Raccolta fondi e piccole donazioni: la strategia migliore per vincere le elezioni Usa

Secondo le fonti citate dal Post a condizione di anonimato, Biden avrebbe accolto il suggerimento di rivolgersi agli ex collaboratori di Obama. Quest’ultimo, inoltre, avrebbe anche dettato la linea “editoriale” della campagna elettorale: ai collaboratori del presidente americano sarebbe stato chiesto di mantenere un livello di comunicazione decisamente aggressivo. Il vero nemico, infatti, è lo zoccolo duro dell’elettorato di fedelissimi di Trump, oltre ad un impero dei media conservatori nettamente sbilanciato verso il tycoon. Obama non si sarebbe impegnato a sollecitare meri cambiamenti strutturali nella campagna di Biden, ma anche a spingere per la raccolta fondi, di cui fu mattatore nel 2008. Ma ha riscosso successi anche in favore di Biden, che ha aiutato a raccogliere quattro milioni di dollari in piccole donazioni, inclusi 2,6 milioni di dollari attraverso il concorso “Incontra i presidenti“.

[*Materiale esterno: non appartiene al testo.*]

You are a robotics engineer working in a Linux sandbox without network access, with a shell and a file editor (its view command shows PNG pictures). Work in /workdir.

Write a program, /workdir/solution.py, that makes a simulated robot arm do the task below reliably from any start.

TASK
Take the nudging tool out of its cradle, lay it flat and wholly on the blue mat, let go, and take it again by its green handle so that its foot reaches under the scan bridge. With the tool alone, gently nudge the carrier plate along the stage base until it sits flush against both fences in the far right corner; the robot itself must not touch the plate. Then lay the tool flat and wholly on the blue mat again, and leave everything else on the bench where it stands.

Il ritorno dell'”effetto Obama”?

Il ruolo che Obama ha avuto nelle scorse elezioni Usa di metà mandato è stato potentissimo. L’elettorato dem ricorda ancora di quando fece scintille in quel di Las Vegas, intervenuto al fianco di Steve Sisolak, in corsa per la riconferma a governatore del Nevada, e la senatrice Catehrine Cortez Masto, che cercava la conferma del suo seggio. Obama era giunto sul palco accompagnato dal brano degli U2 City of Blinding Lights, galvanizzando la platea. Alcuni giorni prima, a Milwaukee il copione era stato il medesimo: in quelle occasioni era ritornato prepotente il Yes we can, intonato anche da elettori giovanissimi (quella gen Z che ha salvato i dem dalla red wave) che nel 2008 erano ancora troppo giovani per votare.

Nessuno più richiesto di lui negli eventi dem dell’autunno 2022: raccolte fondi, brevi video, comizi. Tanto da far battere in ritirata il presidente Biden, leader dem solo sulla carta. A sostenerlo nell’Amarcord presidenziale, l’inossidabile Bill Clinton, che scese in campo per i deputati Pat Ryan e Sean Patrick Maloney, impegnati in difficili campagne per la rielezione anche a causa della ridefinizione dei distretti elettorali.